Campfire Building 101

Although many people think it’s easy to start a fire, there is definitely an art and science to it. In order to start a fire effectively, one needs to know about the fuel, some of the science behind fires, and how to lay out the logs.

The first thing to gather before starting the fire is the fuel. It is good to have three sizes of wood: tinder, kindling, and logs. The tinder is the smallest and is smaller in diameter then your pinky. Kindling is smaller then your wrist, while fuel is bigger then your wrist. It is good to gather ample tinder as it is the key to a strong fire starting. Try not to gather anything that is wet or green. Some newer woods actually do have a green color. Also, it is not preferable to pull off fresh tree branches as it tends to also contain a lot of moisture and does very little good starting an actual fire. Some people when choosing tinder may try to bring old household scraps from trims and such. Be careful doing this, much of this wood is treated with chemicals or finishes that release toxic chemicals and fumes when released into the air, which can make people sick and is not good for the environment.

When dealing with fuel logs, not all wood burns the same. Some wood such as oaks burn very hot and very long, this is because it is a denser wood. Birches are very good for starting fires. The papery bark helps to ignite the wood faster, but the wood also tends to burn faster. It’s also good to note that certain pines actually have flame resistant barks. Although they will catch on fire eventually, it is generally good to use this wood once the fire is already started, and even then it won’t burn very well. One last wood choosing tip, is don’t go with freshly chopped wood. Like fresh branches, non-aged wood does not burn as well.

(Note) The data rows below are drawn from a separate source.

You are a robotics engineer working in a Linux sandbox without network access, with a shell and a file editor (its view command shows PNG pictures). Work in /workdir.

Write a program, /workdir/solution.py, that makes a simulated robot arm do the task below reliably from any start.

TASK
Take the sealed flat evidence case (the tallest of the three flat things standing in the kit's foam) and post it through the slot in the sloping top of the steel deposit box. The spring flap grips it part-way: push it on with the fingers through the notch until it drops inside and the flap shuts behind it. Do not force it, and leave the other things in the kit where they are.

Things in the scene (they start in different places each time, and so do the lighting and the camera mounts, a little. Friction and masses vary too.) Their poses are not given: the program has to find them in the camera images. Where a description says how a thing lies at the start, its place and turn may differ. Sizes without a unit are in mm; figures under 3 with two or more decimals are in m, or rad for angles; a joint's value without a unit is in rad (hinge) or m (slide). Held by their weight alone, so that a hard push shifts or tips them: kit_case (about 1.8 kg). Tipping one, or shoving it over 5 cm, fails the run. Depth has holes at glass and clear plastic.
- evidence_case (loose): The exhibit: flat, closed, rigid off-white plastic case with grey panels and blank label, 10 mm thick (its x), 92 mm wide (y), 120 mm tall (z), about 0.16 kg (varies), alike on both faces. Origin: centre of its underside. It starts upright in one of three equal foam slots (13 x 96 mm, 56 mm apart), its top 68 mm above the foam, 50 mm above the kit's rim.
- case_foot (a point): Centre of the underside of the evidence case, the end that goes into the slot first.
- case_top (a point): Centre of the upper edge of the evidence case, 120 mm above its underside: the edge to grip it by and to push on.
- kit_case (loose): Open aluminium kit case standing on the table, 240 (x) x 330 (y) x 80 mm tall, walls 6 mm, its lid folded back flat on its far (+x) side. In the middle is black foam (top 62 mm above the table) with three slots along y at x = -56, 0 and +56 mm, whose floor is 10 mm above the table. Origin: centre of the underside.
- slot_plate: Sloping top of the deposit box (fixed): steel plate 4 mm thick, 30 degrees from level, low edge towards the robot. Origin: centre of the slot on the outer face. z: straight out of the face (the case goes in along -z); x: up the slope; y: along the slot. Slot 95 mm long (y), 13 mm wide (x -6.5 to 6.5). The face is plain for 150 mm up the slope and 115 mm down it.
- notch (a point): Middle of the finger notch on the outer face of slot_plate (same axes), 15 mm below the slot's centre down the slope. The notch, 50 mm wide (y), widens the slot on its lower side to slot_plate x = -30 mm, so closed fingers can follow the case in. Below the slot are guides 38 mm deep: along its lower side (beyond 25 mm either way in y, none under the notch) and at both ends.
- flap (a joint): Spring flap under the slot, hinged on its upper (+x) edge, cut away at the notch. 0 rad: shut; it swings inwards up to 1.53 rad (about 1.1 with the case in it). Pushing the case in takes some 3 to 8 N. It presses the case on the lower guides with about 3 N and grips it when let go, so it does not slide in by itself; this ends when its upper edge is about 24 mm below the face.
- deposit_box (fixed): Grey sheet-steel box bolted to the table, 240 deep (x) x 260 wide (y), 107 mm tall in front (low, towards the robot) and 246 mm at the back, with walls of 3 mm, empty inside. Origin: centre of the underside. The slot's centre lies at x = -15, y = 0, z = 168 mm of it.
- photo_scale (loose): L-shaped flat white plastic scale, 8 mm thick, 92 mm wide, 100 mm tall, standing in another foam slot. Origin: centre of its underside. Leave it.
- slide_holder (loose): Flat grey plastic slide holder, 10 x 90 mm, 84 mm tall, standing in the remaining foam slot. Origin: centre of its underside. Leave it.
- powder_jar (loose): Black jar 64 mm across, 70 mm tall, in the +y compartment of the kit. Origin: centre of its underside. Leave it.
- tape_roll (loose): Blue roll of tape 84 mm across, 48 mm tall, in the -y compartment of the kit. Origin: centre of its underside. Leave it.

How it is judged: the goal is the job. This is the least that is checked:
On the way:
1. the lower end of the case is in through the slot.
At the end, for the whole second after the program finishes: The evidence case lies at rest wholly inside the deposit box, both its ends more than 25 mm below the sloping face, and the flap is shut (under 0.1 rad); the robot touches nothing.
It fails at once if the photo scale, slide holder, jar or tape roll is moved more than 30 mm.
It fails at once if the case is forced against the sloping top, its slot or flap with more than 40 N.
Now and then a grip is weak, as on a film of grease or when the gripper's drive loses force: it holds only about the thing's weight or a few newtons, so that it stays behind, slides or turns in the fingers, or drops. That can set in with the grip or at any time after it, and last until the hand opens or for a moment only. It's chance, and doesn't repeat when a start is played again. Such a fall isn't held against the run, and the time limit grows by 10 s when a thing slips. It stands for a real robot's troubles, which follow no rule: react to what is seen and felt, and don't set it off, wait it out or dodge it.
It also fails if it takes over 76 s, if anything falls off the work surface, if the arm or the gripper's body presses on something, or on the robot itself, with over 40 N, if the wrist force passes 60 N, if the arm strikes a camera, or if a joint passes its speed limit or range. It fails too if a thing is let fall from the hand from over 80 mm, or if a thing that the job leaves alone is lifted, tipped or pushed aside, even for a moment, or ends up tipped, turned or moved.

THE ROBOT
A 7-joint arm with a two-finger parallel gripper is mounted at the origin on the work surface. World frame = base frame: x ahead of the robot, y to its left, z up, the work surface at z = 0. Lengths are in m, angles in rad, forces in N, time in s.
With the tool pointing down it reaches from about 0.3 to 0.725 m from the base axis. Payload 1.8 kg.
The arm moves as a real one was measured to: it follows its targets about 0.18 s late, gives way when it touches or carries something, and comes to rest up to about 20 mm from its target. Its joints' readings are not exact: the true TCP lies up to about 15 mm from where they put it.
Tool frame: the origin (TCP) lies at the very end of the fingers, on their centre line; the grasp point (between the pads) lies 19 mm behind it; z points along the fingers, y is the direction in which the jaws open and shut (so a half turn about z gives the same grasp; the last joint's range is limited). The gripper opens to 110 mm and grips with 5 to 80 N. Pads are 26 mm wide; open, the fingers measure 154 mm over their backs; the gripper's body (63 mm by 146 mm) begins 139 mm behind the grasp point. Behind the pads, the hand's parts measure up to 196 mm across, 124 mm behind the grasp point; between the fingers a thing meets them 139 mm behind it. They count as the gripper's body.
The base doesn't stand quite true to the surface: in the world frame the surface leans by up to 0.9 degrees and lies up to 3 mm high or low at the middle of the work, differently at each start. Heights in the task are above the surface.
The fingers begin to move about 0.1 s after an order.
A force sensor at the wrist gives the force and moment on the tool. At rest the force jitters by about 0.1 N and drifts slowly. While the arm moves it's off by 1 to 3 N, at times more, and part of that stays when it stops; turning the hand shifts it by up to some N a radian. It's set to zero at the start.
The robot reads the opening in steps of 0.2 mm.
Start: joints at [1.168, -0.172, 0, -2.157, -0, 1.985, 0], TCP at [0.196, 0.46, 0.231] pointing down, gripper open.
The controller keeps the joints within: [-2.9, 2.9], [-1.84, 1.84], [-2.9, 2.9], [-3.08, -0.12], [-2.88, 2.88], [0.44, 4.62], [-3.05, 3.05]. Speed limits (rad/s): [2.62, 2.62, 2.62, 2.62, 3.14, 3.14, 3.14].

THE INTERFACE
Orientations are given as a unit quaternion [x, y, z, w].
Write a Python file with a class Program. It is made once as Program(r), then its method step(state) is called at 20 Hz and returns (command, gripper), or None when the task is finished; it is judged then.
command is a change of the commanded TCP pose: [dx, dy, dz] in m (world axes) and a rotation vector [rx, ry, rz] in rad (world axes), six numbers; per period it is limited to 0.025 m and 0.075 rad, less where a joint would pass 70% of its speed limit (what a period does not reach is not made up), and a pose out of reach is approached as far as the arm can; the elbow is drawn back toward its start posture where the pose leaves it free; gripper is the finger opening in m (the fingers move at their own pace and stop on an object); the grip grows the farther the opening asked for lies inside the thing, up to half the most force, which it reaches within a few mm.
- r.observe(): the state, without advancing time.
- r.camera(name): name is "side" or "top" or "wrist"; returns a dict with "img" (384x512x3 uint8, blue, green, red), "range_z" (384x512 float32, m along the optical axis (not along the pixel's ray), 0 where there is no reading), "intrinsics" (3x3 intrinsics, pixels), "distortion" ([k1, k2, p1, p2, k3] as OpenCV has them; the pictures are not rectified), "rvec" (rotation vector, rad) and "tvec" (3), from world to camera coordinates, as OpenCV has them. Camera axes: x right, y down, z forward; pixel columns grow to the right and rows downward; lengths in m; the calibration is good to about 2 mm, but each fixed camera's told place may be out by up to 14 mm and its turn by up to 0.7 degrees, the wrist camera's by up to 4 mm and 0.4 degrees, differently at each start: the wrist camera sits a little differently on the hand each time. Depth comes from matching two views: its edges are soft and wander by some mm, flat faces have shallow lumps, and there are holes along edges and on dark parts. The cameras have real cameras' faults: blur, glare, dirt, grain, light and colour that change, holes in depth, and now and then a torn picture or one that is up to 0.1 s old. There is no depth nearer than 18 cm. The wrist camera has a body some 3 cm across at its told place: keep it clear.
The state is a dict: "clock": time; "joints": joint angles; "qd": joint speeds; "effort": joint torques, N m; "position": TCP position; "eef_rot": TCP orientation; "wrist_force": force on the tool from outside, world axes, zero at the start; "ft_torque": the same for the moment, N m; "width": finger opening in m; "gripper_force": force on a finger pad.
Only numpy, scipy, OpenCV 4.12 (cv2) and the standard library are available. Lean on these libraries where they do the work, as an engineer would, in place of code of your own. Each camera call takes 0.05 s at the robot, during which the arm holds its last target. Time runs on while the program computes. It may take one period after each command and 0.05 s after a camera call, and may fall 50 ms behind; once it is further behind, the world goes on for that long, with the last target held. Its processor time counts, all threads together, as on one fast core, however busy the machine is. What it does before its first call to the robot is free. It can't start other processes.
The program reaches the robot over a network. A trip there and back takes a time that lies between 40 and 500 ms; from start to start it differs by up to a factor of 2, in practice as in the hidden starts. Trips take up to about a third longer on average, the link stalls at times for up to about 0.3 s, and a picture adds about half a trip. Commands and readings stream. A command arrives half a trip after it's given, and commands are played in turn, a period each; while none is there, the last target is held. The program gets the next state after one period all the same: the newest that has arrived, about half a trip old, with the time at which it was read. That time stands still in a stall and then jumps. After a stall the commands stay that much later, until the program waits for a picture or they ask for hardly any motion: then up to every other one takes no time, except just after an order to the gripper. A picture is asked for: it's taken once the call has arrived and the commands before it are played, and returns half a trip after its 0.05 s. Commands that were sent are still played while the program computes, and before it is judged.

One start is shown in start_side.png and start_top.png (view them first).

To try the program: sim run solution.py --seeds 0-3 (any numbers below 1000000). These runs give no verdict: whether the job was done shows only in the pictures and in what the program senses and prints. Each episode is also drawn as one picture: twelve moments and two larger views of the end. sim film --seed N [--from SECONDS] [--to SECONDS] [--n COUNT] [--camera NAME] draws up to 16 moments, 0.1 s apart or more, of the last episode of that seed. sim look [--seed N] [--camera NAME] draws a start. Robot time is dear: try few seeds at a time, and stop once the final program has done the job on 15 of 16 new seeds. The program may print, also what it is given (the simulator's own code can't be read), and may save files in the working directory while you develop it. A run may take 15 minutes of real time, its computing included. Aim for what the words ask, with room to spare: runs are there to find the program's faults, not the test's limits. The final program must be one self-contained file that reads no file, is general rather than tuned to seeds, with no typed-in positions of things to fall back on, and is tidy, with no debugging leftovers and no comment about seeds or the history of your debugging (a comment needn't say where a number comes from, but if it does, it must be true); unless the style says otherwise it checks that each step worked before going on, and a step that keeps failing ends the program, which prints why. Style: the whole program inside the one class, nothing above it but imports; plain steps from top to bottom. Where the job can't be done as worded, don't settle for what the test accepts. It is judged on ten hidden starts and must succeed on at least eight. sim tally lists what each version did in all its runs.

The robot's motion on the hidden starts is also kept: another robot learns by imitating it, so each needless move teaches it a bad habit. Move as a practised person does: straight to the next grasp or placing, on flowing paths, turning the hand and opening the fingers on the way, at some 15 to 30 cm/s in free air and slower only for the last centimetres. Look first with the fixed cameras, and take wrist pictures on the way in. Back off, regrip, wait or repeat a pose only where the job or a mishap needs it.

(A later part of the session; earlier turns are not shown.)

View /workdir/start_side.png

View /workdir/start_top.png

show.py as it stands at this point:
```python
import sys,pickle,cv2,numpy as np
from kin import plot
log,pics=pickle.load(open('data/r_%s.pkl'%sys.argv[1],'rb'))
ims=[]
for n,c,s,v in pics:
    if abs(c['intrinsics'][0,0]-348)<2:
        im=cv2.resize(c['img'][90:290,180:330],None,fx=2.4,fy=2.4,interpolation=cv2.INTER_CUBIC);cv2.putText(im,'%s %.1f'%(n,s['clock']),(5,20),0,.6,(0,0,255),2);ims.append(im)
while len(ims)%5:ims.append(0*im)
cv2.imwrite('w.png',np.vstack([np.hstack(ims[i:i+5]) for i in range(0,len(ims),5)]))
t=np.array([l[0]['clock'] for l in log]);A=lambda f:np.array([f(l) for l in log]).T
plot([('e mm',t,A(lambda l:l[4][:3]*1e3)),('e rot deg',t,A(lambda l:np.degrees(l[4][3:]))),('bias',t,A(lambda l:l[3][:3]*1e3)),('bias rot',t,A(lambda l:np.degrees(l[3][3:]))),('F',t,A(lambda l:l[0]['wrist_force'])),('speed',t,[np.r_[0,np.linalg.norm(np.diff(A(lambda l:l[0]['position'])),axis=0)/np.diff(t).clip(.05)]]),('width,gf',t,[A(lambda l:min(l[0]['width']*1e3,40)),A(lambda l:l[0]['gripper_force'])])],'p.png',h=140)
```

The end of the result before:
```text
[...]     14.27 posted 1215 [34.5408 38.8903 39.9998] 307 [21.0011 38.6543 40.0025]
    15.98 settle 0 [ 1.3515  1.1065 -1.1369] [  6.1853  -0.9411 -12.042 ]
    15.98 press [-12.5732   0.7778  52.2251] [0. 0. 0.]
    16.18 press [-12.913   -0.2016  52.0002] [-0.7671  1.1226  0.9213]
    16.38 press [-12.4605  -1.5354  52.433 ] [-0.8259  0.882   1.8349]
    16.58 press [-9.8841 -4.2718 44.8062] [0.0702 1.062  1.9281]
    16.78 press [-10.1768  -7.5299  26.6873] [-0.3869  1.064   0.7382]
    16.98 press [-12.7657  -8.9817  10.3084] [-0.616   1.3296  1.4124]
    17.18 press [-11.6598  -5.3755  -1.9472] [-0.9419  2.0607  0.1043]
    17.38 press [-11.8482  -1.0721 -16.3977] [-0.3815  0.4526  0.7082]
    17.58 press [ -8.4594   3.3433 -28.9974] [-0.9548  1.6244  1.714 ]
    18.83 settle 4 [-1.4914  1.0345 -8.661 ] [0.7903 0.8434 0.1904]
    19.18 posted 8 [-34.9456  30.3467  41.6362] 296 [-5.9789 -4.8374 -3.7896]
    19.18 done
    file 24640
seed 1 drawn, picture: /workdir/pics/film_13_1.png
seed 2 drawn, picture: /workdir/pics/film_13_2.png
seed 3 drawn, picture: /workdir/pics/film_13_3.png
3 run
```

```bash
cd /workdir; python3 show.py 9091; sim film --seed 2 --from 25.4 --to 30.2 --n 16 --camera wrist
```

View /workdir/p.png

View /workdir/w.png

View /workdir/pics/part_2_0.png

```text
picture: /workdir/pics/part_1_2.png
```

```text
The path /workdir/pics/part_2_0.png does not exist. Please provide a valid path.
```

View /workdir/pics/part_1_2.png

It is also good to have good smaller starting material. I prefer to use paper, however one can use laundry lint, dried plants or leaves in a pinch. It is good not to use too many leaves because they often contain leftover moisture when they were alive and have a tendency to squelch the fire.

First place an ample amount of starting material on the ground in a fire ring. If you are making your own fire area, surround it with rocks and make sure the ground is clear of debris so you only start your fire area on fire and not the forest! If you are using paper make sure to scrunch or twist the paper. This makes it burn longer. The starting materials are there only to start the tinder on fire, which you now put over the top of your starting materials. Try to put the tinder loosely around it making sure there are holing in between it and you aren’t completely burying it. After all you do need to reach in and light your starting materials on fire, and for the purpose of oxygen.

This brings me to my next point, fires need to breath just like we do. If there is no oxygen the fire will not burn. This is why its important to leave gaps here and there so air can get in. This is why the tipi shaped fire setup is so popular, it gets a lot of air in but also makes the wood touch. I’ve noticed where wood is touching is where flames tend to burn more. I’ll get more into fire setups later, but during all stages a breathing fire is important.

After laying out your starting material and tinder, lay some pieces of kindling gently over. These you want going over the tinder and try to set it against rocks or the side of the pit so it doesn’t squash the other stuff for oxygen purposes.

Light your starting materials. Watch it closely, adjusting tinder carefully over the flames and the kindling as necessary. This part takes practice and manipulation. Sometimes you have to start again, but if you have ample starting materials and tinder it is often not a problem.

Once you have some kindling started, gently put some fuel logs on top of the fire. Some people like to use a tipi formation that I mentioned earlier. This is where all points of the wood lean in to the center and touch there. Although I have seen this used successfully when starting fire, I dislike it because as the fuel burns the wood tends to collapse and it is impossible to maintain the tipi the entire burning time.Otherwise I tend to have one log laying down with several running perpendicular to it. This way the fire gets plenty of oxygen, but has many pieces of fuel touching each other.

Yet another method of fire building is to build what is called the log cabin. This method you lay down two pieces of would parallel to each other. Then you set the next to pieces across the two you just laid down parallel to each other so the four pieces of wood make a square shape. You alternate directions that you lay these pieces out so you have a tall square of wood. This method allows a fire to be built so that a pot can be placed directly over the burning pieces of wood and are supported.

One fire building safety tip, is to gently lay the pieces of wood in the fire, don’t throw it. If you throw the wood in, it can make your formations break apart; or worse, you can end up creating a bunch of sparks that end up melting or burning holes in clothing or hurting someone.

So with all of these tips, you should be armed to make a wonderful fire. After you know these easy tips, building your next campfire should be a lot easier.